# Interactive Arithmetization and Iterative Constraint Systems posted July 2024

I think a lot about how to express concepts and find good abstractions to communicate about proof systems. With good abstractions it's much easier to explain how proof systems work and how they differ as they then become more or less lego-constructions put up from the same building blocks.

For example, you can sort of make these generalization and explain most modern general-purpose ZKP systems with them:

- They all use a polynomial commitment scheme (PCS). Thank humanity for that abstraction. The PCS is the core engine of any proof system as it dictates how to commit to vectors of values, how large the proofs will be, how heavy the work of the verifier will be, etc.
- Their constraint systems are basically all acting on execution trace tables, where columns can be seen as registers in a CPU and the rows are the values in these registers at different moments in time. R1CS has a single column, both AIR and plonkish have as many columns as you want.
- They all reduce these columns to polynomials, and then use the fact that for some polynomial $f$ that should vanish on some points ${w_0, w_1, \cdots}$ then we have that $f(x) = [(x - w_0)(x-w_1)\cdots] \cdot q(x)$ for some $q(x)$
- And we can easily check the previous identity by checking it at a single random point (which is highly secure thanks to what Schartz and Zippel said a long time ago)
- They also all use the fact that proving that several identities are correct (e.g. $a_i = b_i$ for all $i$) is basically the same as proving that their random linear combination is the same (i.e. $\sum_i r_i (a_i - b_i) = 0$), which allows us to "compress" checks all over the place in these systems.

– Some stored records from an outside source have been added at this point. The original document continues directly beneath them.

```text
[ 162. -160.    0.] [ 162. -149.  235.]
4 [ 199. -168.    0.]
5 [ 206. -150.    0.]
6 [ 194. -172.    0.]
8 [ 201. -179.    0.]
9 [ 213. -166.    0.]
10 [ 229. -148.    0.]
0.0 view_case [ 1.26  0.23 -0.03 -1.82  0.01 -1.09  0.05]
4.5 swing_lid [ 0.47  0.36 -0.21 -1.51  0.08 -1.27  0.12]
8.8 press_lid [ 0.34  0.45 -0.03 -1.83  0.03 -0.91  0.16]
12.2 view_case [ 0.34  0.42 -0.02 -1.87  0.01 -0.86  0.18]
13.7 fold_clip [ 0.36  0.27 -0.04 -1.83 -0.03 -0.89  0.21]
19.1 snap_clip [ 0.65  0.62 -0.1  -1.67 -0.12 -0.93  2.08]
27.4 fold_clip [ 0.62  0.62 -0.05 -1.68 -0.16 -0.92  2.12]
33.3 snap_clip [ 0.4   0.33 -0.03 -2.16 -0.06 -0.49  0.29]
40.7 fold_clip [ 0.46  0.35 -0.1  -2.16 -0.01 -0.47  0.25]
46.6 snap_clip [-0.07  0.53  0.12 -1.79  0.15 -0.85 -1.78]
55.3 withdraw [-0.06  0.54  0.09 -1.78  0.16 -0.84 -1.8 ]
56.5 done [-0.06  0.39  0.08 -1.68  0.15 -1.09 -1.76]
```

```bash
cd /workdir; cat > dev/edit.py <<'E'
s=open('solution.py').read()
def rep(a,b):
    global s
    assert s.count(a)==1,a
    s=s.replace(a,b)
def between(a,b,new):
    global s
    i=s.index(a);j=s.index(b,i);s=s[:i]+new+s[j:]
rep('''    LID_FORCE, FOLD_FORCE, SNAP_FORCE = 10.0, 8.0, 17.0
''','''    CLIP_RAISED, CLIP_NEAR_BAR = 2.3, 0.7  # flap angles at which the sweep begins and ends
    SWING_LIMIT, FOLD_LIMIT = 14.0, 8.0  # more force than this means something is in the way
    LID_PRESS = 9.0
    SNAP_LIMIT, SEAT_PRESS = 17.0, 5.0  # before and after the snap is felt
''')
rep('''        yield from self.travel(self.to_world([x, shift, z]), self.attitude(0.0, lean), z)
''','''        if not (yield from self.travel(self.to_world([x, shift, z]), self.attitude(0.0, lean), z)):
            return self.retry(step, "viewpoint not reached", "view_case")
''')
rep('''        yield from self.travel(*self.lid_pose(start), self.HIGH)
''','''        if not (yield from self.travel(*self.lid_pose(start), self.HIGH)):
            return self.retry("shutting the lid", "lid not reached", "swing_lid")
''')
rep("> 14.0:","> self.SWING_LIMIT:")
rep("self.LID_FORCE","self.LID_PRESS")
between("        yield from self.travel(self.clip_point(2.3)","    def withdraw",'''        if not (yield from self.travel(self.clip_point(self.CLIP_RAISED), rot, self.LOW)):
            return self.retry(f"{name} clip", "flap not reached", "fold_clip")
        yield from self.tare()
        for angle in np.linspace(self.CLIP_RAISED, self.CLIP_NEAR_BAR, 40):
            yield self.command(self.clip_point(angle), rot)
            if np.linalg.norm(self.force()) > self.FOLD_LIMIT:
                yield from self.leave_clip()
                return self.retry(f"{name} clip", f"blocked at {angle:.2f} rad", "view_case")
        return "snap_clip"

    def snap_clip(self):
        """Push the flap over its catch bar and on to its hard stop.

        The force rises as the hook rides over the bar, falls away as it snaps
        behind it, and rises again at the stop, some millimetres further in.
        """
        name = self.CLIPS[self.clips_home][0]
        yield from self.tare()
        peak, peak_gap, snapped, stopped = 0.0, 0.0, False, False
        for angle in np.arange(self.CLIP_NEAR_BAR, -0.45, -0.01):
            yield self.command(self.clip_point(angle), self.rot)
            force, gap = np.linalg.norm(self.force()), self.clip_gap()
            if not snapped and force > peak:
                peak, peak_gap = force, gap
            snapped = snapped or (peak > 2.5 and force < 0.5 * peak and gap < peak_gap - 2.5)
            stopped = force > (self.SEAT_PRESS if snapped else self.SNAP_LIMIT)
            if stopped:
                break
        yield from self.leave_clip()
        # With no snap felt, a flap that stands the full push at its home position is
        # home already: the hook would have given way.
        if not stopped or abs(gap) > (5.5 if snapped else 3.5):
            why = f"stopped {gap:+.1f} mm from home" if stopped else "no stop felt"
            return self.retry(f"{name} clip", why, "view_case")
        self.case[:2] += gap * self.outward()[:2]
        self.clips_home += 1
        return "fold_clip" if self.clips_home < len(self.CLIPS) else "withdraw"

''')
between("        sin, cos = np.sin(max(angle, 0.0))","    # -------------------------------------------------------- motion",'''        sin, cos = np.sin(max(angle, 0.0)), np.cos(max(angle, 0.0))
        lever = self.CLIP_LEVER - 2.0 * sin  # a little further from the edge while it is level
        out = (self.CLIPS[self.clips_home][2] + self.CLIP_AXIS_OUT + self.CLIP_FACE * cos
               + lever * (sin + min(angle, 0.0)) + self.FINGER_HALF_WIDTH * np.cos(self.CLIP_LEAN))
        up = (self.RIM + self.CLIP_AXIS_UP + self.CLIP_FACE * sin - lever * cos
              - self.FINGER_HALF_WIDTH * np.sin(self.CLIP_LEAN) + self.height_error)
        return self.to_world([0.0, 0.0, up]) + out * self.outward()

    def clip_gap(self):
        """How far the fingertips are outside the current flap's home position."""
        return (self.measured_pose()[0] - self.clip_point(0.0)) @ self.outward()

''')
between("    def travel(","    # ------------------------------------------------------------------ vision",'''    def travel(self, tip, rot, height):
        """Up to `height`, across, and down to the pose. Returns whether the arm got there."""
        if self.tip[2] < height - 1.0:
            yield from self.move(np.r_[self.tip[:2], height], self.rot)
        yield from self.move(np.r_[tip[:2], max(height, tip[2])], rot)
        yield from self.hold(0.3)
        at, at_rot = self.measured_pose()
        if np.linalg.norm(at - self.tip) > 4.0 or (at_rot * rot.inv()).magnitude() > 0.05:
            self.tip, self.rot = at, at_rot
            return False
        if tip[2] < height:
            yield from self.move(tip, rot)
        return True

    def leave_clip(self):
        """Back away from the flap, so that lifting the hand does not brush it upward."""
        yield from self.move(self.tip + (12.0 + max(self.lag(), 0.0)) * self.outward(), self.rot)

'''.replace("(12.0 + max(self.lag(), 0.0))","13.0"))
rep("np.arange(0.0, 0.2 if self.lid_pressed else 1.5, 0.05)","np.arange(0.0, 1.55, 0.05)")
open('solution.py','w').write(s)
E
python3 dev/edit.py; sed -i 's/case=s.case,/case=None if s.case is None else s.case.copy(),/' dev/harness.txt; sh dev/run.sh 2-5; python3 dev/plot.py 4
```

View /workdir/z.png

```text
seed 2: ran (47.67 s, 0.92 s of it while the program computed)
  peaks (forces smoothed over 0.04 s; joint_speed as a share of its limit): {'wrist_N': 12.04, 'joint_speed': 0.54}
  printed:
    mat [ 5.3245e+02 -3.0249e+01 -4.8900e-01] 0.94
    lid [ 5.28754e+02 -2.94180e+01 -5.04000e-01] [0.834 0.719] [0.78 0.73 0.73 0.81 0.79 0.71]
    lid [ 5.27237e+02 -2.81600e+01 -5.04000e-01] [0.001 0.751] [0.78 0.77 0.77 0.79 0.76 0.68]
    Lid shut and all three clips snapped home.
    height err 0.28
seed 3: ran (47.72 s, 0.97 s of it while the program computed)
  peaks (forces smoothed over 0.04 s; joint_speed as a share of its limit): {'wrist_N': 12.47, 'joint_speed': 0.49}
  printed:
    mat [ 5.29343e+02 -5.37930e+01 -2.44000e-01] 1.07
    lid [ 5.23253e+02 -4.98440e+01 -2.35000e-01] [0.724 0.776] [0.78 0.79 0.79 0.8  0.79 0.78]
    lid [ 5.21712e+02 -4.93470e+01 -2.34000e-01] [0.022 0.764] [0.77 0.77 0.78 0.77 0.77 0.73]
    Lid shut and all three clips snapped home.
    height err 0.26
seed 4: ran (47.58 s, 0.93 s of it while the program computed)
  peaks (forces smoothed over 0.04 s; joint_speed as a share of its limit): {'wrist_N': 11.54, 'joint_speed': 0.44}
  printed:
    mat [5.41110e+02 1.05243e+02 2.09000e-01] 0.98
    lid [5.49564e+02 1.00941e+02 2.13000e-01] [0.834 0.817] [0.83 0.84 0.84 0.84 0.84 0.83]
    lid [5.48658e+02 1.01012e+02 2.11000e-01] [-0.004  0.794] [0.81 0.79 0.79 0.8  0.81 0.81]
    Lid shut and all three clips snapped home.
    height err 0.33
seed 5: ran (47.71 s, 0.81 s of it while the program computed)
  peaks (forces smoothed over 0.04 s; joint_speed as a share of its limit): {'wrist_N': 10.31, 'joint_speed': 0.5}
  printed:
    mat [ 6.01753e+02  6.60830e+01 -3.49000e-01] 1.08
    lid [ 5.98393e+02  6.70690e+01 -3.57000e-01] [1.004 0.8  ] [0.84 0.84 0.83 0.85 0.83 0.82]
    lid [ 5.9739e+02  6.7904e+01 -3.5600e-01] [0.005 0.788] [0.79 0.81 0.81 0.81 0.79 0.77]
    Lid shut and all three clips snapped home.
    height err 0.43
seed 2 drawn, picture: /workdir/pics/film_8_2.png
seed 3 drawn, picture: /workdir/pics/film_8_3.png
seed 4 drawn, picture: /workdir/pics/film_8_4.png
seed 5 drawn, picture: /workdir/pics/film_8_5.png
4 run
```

Knowing these 4-5 points will get you a very long way. For example, you should be able to quickly understand how STARKs work.

Having said that, I more recently noticed another pattern that is used all over the place by all these proof systems, yet is never really abstracted away, the **interactive arithmetization** pattern (for lack of a better name). Using this concept, you can pretty much see AIR, Plonkish, and a number of protocols in the same way: they're basically constraint systems that are **iteratively built** using challenges from a verifier.

Thinking about it this way, the difference between STARK's AIR and Plonks' plonkish arithmetization is now that one (Plonk) has fixed columns that can be preprocessed and the other doesn't. The permutation of Plonk is now nothing special, the write-once memory of Cairo is nothing special as well, they're both interactive arithmetizations.

Let's look at plonk as a table, where the left table is the one that is fixed at compilation time, and the right one is the execution trace that is computed at runtime when a prover runs the program it wants to prove:

One can see the permutation argument of plonk as an extra circuit, that requires 1) the first circuit to be ran and 2) a challenge from the verifier, in order to be secure.

As a diagram, it would look like this:

Now, one could see the write-once memory primitive of Cairo in the same way (which I explained here), or the lookup arguments of a number of proof systems in the same way.

For example, the log-derivative lookup argument used in protostar (and in most protocols nowadays) looks like this. Notice that:

- in step 4 the execution trace of the main circuit is sent
- in step 6 the verifier sends a challenge back
- and in step 7 the prover sends the execution trace of the second circuit (that implements a lookup circuit) using the challenge

As such, the point I really want to make is that a number of ZKP primitives and interaction steps can be seen as an interactive process to construct a super constraint system from a number of successive constraint system iterated on top of each other. Where constraint system means "optionally some new fixed columns, some new runtime columns, and some constraints on all the tables including previous tables". That's it.

Perhaps we should call these **iterative constraint systems**.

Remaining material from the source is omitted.